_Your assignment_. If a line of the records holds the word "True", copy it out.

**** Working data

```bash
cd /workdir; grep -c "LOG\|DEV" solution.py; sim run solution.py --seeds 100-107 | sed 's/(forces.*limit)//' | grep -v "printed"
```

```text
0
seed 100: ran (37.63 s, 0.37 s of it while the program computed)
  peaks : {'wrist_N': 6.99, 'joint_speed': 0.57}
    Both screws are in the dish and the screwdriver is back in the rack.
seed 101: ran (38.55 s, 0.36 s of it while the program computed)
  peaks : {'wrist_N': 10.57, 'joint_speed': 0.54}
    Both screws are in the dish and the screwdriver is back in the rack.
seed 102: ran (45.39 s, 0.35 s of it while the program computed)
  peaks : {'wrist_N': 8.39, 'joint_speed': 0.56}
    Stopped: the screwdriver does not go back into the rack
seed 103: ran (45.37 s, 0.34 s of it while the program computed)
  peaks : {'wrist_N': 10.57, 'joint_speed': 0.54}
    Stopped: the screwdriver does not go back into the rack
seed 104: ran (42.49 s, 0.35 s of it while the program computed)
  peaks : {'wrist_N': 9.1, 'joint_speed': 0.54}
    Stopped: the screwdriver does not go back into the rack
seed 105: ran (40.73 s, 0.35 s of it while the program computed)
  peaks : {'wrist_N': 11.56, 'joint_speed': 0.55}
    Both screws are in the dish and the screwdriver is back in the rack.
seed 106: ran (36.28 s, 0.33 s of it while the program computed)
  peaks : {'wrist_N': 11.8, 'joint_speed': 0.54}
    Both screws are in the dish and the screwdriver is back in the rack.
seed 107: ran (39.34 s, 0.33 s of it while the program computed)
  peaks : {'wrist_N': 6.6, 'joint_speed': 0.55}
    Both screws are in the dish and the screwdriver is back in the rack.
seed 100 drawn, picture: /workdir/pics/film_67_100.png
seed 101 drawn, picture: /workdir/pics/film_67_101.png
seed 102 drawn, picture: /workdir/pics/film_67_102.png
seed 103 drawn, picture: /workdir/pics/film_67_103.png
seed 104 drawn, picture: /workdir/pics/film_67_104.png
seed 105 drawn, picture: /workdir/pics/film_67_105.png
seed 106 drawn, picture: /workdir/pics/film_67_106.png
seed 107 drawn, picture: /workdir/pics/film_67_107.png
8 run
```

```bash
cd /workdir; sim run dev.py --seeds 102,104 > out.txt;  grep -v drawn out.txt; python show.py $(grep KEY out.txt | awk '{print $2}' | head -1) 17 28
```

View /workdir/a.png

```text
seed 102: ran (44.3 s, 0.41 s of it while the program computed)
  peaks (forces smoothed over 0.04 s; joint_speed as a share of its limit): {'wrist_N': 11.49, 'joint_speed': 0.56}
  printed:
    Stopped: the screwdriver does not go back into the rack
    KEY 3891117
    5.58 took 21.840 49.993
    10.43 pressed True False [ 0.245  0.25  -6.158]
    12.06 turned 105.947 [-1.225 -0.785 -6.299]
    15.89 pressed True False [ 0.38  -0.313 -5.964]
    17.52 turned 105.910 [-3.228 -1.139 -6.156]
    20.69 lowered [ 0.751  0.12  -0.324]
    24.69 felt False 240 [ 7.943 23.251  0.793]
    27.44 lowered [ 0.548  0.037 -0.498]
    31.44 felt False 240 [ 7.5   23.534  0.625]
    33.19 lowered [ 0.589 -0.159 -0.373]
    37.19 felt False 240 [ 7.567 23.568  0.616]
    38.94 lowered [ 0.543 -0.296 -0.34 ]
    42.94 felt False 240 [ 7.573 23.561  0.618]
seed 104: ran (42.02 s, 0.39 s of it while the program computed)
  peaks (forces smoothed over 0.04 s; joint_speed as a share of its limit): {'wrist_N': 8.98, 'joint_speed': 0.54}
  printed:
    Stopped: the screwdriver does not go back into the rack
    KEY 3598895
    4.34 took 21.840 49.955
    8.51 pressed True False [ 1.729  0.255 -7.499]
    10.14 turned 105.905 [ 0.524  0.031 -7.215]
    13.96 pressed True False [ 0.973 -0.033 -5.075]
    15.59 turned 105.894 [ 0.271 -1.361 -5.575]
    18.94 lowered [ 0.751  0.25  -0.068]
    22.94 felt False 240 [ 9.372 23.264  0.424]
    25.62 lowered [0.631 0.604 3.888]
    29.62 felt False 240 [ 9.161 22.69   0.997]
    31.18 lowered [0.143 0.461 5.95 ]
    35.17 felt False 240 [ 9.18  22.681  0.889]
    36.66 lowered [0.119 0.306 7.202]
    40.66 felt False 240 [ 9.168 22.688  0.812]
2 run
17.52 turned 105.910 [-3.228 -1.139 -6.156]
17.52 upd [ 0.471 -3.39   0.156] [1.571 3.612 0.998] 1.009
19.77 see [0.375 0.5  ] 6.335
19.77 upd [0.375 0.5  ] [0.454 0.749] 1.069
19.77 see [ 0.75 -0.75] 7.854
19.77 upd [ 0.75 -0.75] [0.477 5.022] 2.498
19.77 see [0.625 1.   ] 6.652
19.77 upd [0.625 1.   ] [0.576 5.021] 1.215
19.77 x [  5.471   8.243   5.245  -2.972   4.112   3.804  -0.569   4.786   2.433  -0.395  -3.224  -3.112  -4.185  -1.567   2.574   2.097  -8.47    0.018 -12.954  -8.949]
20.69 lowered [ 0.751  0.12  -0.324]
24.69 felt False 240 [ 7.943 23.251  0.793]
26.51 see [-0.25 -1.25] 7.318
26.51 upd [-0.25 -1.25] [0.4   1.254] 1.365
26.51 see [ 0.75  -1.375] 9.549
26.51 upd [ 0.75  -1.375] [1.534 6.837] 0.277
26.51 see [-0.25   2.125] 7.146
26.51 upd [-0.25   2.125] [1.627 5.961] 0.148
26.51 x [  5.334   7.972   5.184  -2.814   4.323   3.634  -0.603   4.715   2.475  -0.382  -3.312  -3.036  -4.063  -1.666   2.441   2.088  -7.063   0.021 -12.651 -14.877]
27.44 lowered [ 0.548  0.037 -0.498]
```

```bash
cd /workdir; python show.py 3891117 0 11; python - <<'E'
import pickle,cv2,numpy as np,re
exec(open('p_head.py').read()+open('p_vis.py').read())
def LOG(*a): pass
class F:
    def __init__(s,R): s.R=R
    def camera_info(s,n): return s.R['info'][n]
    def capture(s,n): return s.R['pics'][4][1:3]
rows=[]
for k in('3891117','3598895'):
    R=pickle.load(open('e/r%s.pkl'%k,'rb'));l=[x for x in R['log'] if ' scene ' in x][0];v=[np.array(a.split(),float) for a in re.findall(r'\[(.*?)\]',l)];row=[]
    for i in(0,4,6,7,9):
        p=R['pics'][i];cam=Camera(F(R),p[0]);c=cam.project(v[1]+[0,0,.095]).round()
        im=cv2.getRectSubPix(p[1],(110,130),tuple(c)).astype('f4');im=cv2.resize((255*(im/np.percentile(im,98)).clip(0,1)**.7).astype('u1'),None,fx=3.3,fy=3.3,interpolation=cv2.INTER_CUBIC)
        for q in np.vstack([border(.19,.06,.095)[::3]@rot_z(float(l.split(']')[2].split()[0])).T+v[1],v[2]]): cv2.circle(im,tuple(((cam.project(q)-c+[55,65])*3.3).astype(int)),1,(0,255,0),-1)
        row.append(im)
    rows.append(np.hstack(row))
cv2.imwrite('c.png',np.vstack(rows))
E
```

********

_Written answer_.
    10.43 pressed True False [ 0.245  0.25  -6.158]
    15.89 pressed True False [ 0.38  -0.313 -5.964]
    8.51 pressed True False [ 1.729  0.255 -7.499]
    13.96 pressed True False [ 0.973 -0.033 -5.075]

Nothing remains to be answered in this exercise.